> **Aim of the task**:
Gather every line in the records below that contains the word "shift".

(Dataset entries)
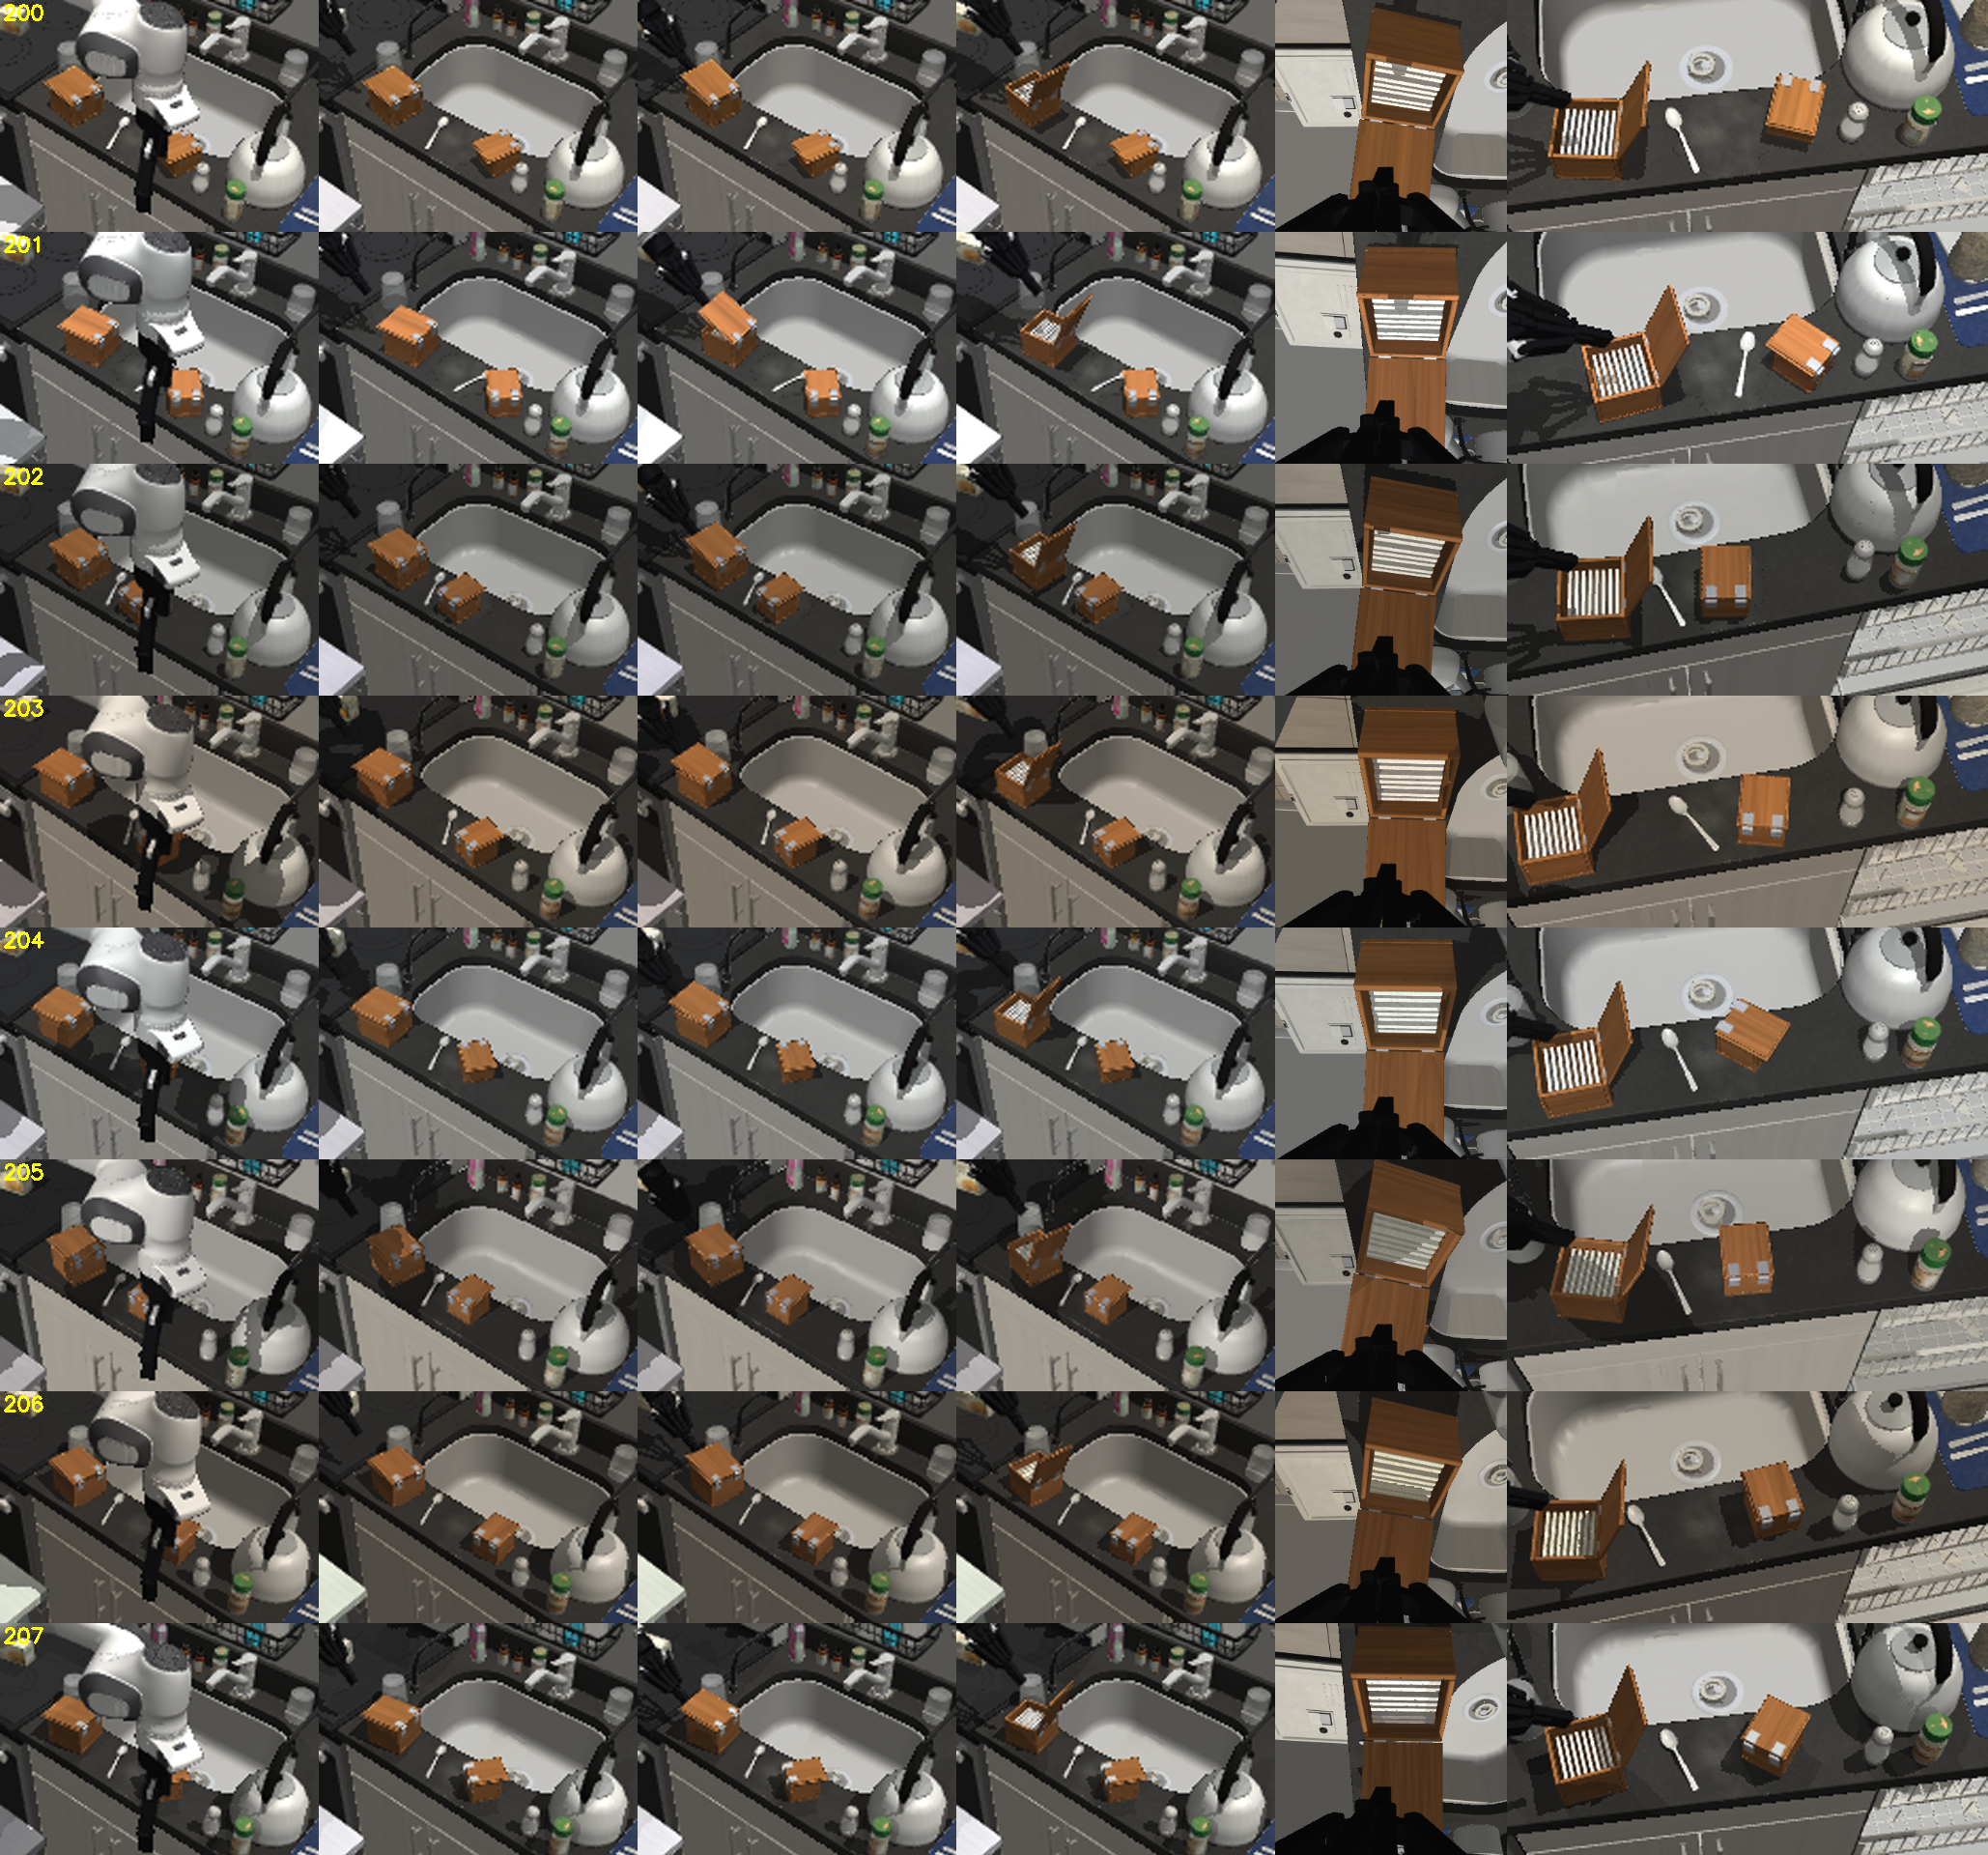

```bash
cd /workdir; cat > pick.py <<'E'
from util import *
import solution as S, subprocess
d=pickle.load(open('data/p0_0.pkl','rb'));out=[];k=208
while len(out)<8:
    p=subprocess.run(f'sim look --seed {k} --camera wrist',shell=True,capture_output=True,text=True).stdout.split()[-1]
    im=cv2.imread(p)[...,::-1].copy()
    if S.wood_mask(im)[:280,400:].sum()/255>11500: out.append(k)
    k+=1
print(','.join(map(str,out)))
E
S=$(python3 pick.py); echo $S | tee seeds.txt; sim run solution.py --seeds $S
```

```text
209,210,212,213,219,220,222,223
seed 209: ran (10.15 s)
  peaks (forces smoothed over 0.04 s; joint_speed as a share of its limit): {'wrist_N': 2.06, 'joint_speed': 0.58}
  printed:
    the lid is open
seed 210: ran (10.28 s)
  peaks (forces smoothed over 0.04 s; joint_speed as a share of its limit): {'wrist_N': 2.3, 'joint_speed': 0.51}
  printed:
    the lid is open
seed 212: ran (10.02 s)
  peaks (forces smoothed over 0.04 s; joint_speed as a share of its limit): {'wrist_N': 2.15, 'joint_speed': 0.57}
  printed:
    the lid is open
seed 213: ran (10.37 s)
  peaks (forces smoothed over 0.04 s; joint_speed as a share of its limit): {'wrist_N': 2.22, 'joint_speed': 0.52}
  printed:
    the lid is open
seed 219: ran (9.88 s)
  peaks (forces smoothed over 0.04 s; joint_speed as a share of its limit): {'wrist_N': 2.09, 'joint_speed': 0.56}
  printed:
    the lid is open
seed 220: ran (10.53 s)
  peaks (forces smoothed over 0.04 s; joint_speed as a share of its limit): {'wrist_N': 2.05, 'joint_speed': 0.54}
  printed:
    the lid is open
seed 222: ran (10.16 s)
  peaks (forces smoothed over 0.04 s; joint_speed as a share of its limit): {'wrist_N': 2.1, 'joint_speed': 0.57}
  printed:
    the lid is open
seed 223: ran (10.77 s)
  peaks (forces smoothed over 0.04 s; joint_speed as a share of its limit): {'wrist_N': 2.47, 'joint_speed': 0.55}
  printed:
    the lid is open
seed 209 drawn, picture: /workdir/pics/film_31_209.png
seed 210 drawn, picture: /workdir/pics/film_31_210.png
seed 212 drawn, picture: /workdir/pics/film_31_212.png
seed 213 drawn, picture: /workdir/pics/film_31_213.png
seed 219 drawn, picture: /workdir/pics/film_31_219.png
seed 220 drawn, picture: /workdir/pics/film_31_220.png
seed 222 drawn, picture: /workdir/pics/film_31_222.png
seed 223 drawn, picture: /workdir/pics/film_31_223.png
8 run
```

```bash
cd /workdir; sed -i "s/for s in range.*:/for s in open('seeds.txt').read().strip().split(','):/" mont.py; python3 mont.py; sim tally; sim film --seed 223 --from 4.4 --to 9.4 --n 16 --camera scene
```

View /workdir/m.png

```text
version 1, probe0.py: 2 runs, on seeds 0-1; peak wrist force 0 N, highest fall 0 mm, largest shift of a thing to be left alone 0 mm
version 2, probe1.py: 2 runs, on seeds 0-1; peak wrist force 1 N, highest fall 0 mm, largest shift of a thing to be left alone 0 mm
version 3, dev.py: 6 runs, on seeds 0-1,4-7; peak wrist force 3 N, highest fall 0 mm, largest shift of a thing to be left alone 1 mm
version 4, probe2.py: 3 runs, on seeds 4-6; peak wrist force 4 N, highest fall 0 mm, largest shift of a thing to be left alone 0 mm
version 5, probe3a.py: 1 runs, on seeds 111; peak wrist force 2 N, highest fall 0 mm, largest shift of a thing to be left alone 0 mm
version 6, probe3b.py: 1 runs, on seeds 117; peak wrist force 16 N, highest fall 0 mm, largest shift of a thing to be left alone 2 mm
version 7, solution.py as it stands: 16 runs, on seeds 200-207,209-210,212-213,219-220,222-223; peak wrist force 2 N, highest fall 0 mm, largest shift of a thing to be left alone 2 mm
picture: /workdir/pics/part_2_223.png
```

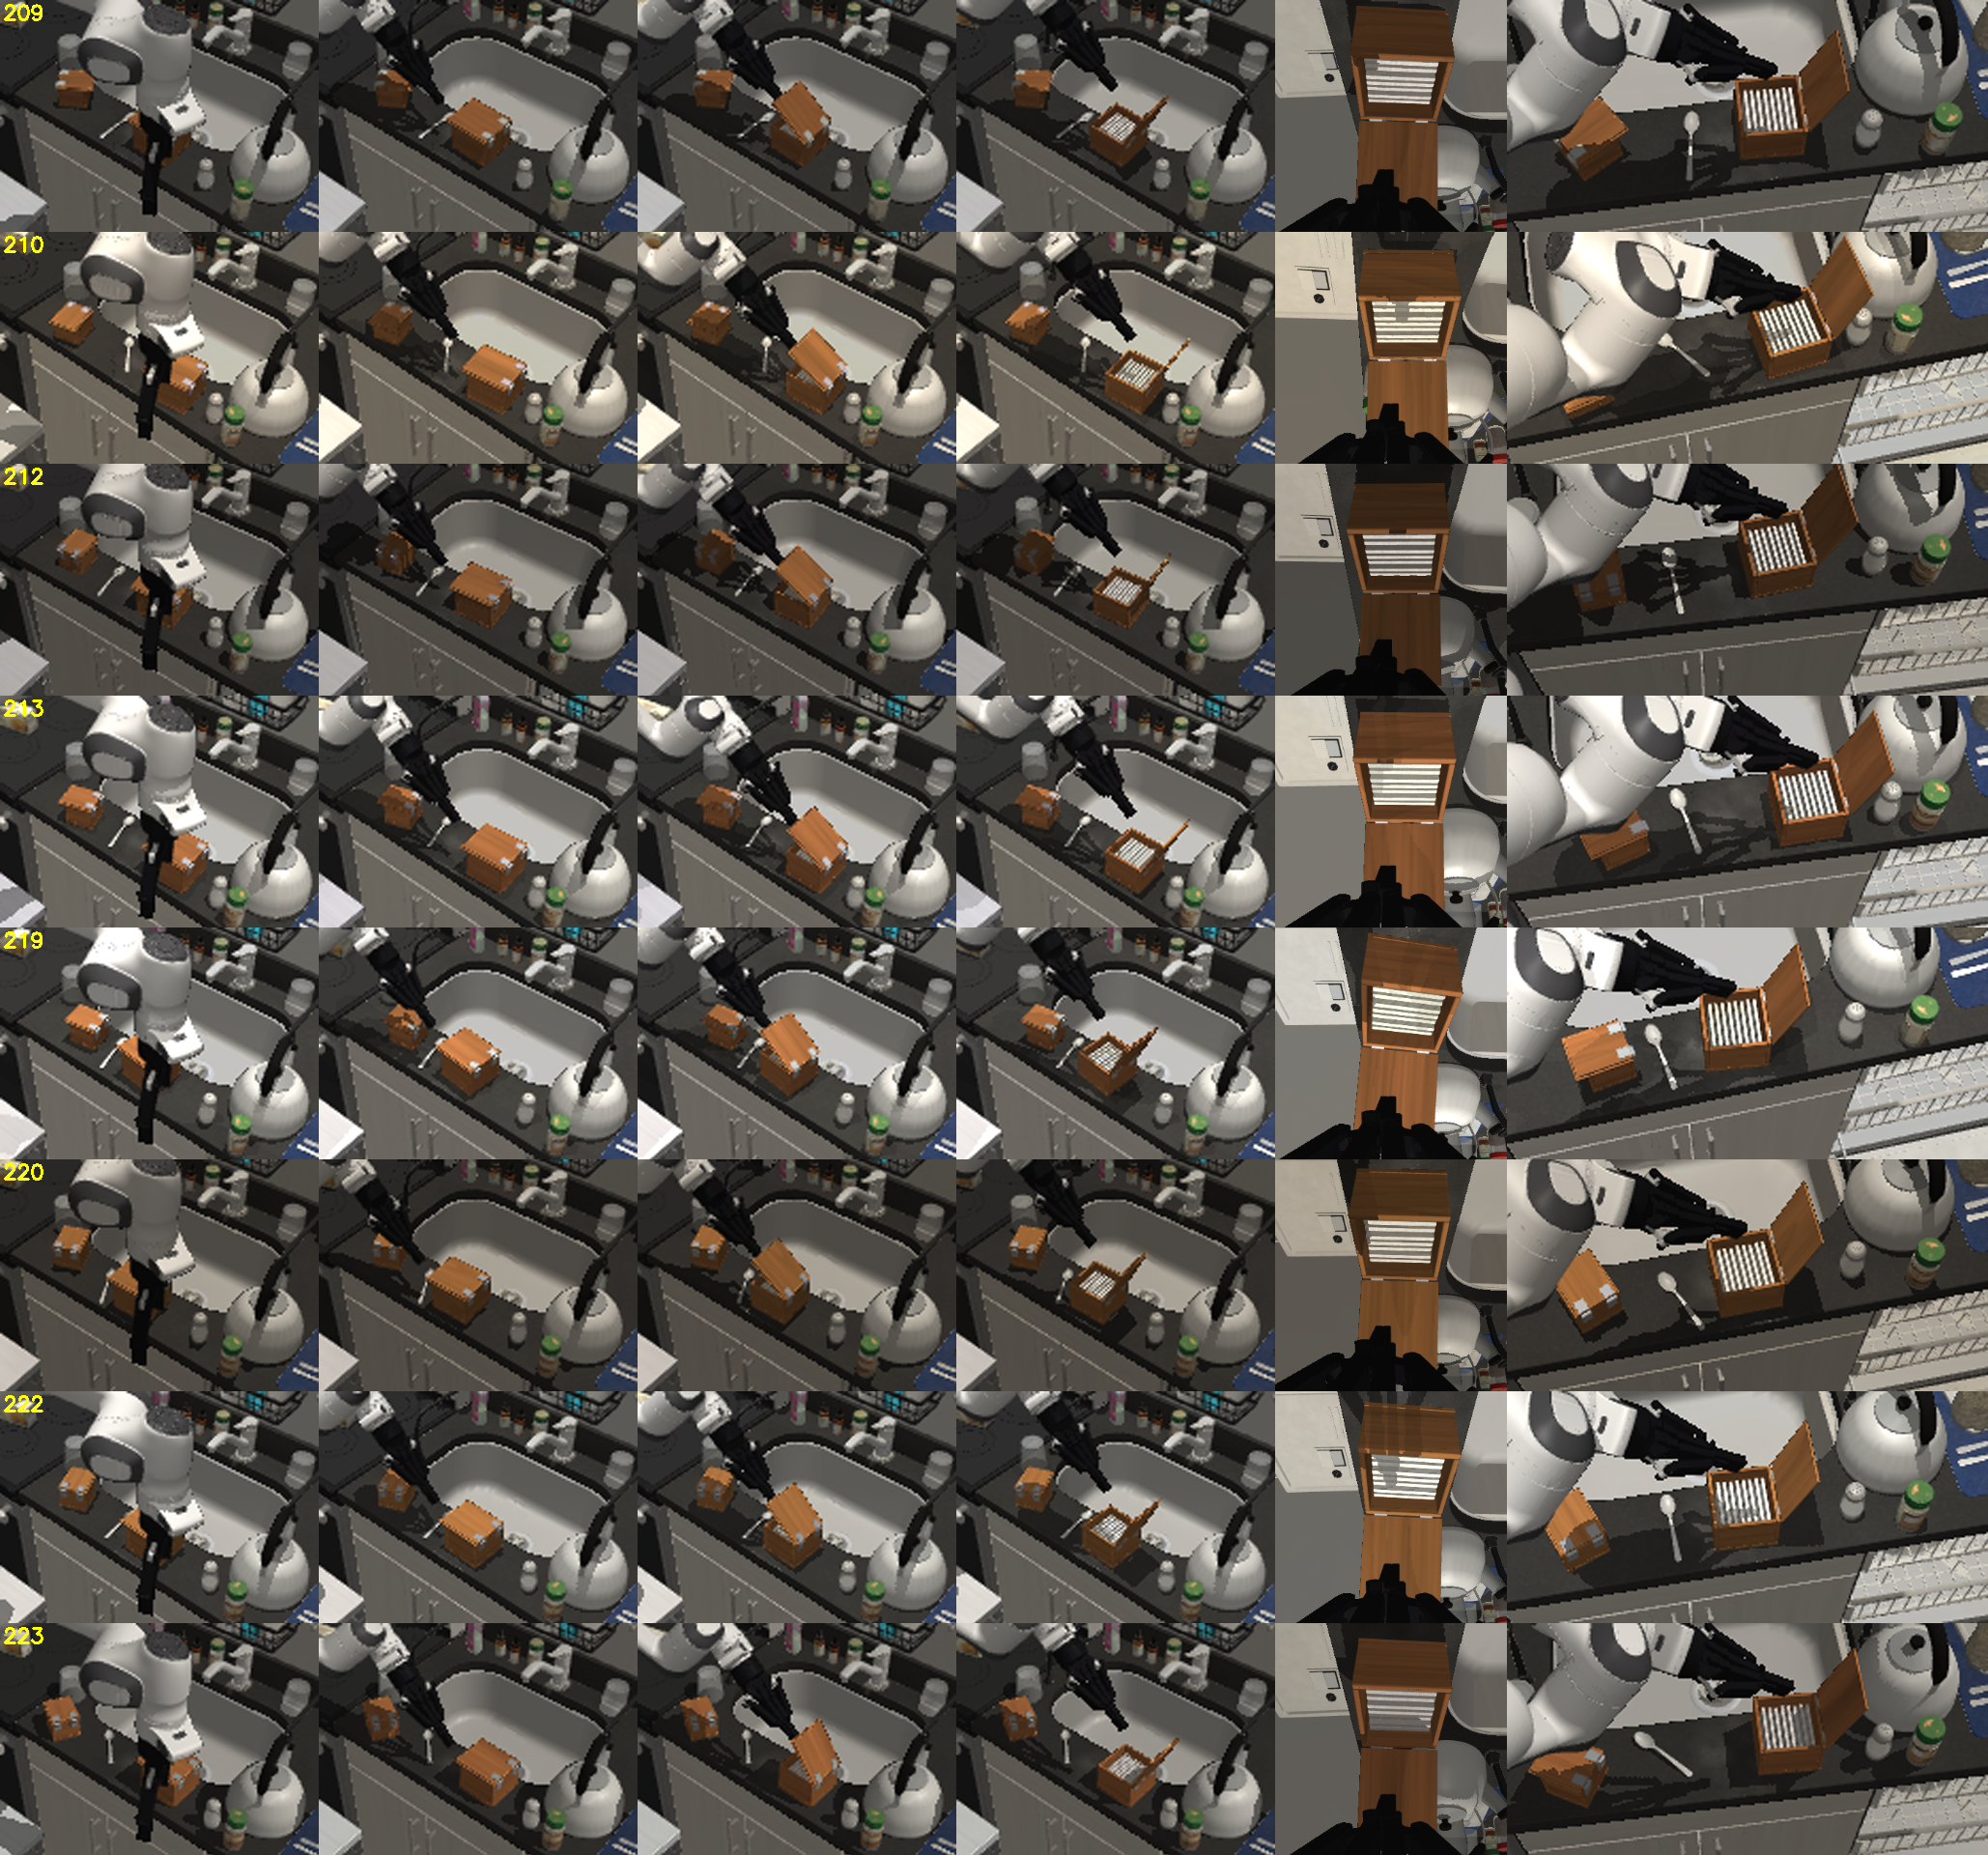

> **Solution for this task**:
version 1, probe0.py: 2 runs, on seeds 0-1; peak wrist force 0 N, highest fall 0 mm, largest shift of a thing to be left alone 0 mm
version 2, probe1.py: 2 runs, on seeds 0-1; peak wrist force 1 N, highest fall 0 mm, largest shift of a thing to be left alone 0 mm
version 3, dev.py: 6 runs, on seeds 0-1,4-7; peak wrist force 3 N, highest fall 0 mm, largest shift of a thing to be left alone 1 mm
version 4, probe2.py: 3 runs, on seeds 4-6; peak wrist force 4 N, highest fall 0 mm, largest shift of a thing to be left alone 0 mm
version 5, probe3a.py: 1 runs, on seeds 111; peak wrist force 2 N, highest fall 0 mm, largest shift of a thing to be left alone 0 mm
version 6, probe3b.py: 1 runs, on seeds 117; peak wrist force 16 N, highest fall 0 mm, largest shift of a thing to be left alone 2 mm
version 7, solution.py as it stands: 16 runs, on seeds 200-207,209-210,212-213,219-220,222-223; peak wrist force 2 N, highest fall 0 mm, largest shift of a thing to be left alone 2 mm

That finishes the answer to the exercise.